Die Krise eine Chance?
Klar gesagt: Die so entstandene Lage ist nicht nur krisen-, sie ist kriegsträchtig. Sie wird zurzeit nur durch die Existenz der Atomwaffen in der Waage gehalten.
Es ist offensichtlich:
Eine tiefgreifende Veränderung muss her, welche die überfällige nationalstaatliche Ordnung, das heißt, die Unterwerfung des gesamten Lebens unter die staatliche monopolisierte wirtschaftliche Dominanz überwindet
Ohne die Welt im Gegenzug dem unkontrollierten Zugriff globaler Monopole auszuliefern, versteht sich.

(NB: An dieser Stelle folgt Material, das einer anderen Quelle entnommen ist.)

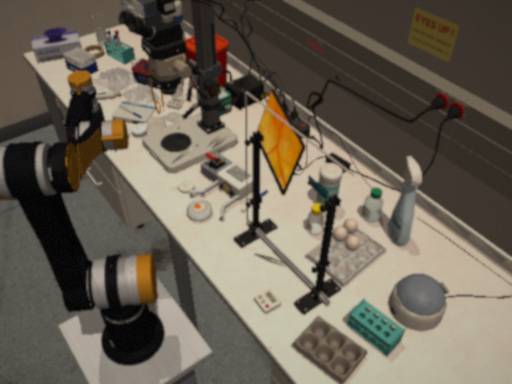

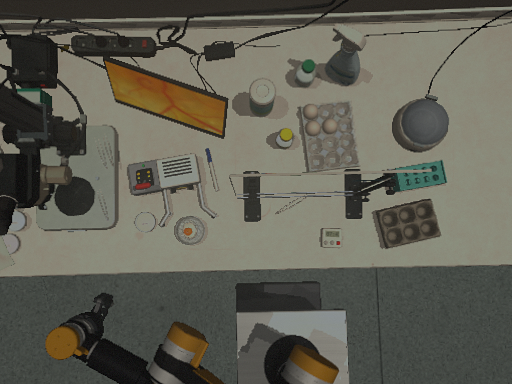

Das dies keine Tagesaufgabe ist, liegt auf der Hand. Mehr als ein Einfrieren der laufenden Konflikte auf dem Niveau des prekären globalen Patts ist vor diesem Hintergrund nicht zu erwarten – weder von Trump noch von Putin. Wenn es gut kommt, schaffen sie es, das Patt zu halten. Das könnte die Basis sein, die Botschaft von Helsinki neu aufzugreifen, erweitert um die Aufgabe, Wege zur Entflechtung des einheitlichen Nationalstaats zu suchen, die es erlauben, Beziehungen zwischen den Menschen zu entwickeln, die nicht von ökonomisch dominierten Staatsinteressen monopolisiert werden, sondern am Wohl des Einzelnen und seiner Gemeinschaft orientiert sind.